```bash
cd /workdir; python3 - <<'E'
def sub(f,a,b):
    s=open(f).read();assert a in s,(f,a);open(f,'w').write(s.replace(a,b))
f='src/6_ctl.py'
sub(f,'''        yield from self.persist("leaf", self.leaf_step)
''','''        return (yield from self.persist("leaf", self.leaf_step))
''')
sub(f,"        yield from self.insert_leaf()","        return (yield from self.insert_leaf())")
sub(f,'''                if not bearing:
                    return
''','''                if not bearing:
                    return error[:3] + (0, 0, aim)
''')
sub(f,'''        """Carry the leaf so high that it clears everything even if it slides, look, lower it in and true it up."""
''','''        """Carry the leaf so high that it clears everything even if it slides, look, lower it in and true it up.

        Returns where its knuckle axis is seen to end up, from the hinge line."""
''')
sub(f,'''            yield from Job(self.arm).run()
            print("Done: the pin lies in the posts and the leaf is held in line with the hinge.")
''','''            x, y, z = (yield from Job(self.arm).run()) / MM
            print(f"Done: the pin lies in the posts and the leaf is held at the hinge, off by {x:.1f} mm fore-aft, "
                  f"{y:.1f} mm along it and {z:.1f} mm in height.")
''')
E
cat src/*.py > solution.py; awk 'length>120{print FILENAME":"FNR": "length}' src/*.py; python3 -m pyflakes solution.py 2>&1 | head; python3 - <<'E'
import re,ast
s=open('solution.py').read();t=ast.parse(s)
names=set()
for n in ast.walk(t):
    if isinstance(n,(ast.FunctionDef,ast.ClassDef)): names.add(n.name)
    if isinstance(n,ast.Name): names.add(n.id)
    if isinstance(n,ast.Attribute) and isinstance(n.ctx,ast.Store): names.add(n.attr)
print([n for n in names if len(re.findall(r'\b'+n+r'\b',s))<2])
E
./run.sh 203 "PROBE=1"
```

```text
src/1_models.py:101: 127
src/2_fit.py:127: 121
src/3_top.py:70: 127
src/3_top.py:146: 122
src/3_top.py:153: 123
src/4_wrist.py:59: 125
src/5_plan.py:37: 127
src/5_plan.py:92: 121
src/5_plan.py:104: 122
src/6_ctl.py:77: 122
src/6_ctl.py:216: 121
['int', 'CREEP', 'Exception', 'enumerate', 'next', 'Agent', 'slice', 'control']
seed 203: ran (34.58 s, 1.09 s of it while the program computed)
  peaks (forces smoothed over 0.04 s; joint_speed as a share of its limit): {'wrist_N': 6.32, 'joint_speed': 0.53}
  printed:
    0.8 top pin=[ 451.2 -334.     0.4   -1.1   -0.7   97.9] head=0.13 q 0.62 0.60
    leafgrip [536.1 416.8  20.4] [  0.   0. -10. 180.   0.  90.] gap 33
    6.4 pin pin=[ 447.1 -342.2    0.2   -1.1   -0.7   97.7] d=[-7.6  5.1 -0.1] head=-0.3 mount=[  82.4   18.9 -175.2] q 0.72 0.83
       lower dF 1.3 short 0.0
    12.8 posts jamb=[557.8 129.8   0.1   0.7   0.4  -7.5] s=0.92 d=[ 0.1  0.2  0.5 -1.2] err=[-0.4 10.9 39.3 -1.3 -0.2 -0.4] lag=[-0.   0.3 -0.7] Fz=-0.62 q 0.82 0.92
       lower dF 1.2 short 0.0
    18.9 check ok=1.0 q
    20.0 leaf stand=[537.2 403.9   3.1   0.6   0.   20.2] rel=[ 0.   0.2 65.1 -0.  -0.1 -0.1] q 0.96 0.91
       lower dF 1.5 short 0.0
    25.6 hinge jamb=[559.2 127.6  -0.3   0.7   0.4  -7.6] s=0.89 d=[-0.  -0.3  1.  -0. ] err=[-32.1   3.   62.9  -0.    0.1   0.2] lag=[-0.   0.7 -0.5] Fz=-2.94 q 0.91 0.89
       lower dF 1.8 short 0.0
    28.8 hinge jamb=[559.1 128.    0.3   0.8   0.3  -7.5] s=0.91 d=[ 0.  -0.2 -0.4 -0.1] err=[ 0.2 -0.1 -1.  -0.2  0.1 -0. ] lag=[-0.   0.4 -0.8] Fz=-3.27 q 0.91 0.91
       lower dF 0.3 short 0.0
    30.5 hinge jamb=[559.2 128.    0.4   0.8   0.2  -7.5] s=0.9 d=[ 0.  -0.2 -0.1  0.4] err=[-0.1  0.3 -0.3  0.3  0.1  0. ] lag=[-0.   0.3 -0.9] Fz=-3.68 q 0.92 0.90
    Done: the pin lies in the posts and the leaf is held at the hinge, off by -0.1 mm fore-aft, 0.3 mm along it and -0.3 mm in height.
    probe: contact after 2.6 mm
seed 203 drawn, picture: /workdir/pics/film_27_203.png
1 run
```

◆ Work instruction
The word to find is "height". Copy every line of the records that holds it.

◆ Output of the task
                  f"{y:.1f} mm along it and {z:.1f} mm in height.")
    Done: the pin lies in the posts and the leaf is held at the hinge, off by -0.1 mm fore-aft, 0.3 mm along it and -0.3 mm in height.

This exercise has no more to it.